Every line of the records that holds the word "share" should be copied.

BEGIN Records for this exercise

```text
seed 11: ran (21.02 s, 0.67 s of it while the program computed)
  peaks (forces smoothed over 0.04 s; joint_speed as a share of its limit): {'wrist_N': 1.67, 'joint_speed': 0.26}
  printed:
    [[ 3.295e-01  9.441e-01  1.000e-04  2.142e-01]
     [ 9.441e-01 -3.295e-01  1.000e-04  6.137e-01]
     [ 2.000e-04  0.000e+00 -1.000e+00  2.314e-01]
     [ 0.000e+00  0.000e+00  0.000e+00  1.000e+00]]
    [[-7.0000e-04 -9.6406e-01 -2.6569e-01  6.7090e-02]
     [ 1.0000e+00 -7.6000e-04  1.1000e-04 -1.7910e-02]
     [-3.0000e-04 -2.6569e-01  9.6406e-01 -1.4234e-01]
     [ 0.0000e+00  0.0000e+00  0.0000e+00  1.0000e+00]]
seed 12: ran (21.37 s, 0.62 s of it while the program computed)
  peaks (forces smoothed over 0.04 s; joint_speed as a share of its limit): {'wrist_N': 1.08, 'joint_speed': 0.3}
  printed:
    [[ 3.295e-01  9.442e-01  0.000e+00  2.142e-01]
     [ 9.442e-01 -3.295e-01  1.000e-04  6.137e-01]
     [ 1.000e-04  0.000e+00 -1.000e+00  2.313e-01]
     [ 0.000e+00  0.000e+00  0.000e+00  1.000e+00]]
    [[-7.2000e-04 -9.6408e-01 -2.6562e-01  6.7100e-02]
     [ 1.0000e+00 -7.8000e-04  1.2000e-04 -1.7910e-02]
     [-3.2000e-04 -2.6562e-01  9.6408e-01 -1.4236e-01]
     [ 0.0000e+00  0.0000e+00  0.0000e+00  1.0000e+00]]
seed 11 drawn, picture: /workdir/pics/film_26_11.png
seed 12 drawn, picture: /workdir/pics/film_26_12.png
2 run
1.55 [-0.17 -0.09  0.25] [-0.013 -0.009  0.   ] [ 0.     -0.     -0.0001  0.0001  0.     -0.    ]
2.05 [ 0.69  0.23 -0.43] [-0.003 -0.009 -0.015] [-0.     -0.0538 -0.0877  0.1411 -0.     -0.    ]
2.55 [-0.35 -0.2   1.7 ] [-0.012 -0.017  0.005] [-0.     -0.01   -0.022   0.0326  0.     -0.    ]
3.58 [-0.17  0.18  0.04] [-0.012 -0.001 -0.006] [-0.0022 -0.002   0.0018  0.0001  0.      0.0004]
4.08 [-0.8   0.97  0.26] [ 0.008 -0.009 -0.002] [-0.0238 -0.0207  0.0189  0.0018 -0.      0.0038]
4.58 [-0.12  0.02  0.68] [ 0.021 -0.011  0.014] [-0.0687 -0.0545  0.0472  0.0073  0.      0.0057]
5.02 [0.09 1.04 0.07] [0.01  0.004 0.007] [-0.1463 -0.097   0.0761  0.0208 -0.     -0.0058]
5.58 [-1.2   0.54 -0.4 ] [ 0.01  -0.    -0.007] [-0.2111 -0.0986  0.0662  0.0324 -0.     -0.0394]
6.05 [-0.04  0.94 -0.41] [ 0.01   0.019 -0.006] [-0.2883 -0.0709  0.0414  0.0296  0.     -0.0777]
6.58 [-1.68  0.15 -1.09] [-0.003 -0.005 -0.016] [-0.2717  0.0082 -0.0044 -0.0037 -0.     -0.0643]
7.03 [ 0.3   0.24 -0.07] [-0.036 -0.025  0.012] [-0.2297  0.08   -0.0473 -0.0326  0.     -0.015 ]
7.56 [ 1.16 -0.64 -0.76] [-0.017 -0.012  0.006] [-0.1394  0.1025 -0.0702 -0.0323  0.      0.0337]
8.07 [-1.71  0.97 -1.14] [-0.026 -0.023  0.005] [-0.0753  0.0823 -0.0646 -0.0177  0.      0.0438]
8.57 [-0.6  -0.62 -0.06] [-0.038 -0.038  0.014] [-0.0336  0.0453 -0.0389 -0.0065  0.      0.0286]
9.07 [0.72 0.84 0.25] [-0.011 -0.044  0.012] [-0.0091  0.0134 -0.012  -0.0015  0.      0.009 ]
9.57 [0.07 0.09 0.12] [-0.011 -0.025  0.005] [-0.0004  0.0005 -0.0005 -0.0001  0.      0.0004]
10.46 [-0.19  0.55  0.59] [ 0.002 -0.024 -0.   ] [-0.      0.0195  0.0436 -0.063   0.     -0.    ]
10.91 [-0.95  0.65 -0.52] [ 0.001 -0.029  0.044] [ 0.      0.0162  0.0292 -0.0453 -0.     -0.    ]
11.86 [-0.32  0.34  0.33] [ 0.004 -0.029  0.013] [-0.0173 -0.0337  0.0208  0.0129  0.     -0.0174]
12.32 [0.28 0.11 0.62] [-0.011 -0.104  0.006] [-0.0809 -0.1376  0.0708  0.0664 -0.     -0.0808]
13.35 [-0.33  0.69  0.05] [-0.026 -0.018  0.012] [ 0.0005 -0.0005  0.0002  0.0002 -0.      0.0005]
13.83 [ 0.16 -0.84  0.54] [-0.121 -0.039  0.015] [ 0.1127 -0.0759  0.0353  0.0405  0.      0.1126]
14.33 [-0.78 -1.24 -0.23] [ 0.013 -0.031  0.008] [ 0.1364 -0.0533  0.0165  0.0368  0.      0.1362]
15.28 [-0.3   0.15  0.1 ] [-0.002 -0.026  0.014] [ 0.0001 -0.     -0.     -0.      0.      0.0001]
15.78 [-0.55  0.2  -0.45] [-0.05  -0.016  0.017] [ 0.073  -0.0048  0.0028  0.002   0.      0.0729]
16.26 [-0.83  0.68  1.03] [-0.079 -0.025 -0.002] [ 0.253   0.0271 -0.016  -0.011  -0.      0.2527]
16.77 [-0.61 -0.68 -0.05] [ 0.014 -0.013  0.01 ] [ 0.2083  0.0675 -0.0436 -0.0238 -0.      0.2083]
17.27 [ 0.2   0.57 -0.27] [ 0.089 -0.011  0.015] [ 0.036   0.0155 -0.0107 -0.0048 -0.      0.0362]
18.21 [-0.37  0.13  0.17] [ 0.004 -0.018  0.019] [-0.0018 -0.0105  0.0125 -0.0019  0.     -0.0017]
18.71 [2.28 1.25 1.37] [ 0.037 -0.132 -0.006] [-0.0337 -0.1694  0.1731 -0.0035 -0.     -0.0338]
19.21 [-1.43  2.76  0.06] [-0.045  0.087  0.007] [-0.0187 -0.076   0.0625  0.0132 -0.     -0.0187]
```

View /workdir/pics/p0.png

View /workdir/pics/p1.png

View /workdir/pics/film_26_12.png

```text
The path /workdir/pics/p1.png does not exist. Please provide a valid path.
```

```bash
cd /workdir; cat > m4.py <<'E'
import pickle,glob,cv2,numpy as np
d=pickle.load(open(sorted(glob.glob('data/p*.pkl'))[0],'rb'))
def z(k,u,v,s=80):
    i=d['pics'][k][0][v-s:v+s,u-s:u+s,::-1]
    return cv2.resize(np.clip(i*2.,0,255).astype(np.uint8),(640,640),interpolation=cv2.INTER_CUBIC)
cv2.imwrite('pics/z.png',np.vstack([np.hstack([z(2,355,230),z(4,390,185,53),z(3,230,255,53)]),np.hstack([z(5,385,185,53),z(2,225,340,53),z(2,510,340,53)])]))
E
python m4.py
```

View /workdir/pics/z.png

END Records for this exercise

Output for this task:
  peaks (forces smoothed over 0.04 s; joint_speed as a share of its limit): {'wrist_N': 1.67, 'joint_speed': 0.26}
  peaks (forces smoothed over 0.04 s; joint_speed as a share of its limit): {'wrist_N': 1.08, 'joint_speed': 0.3}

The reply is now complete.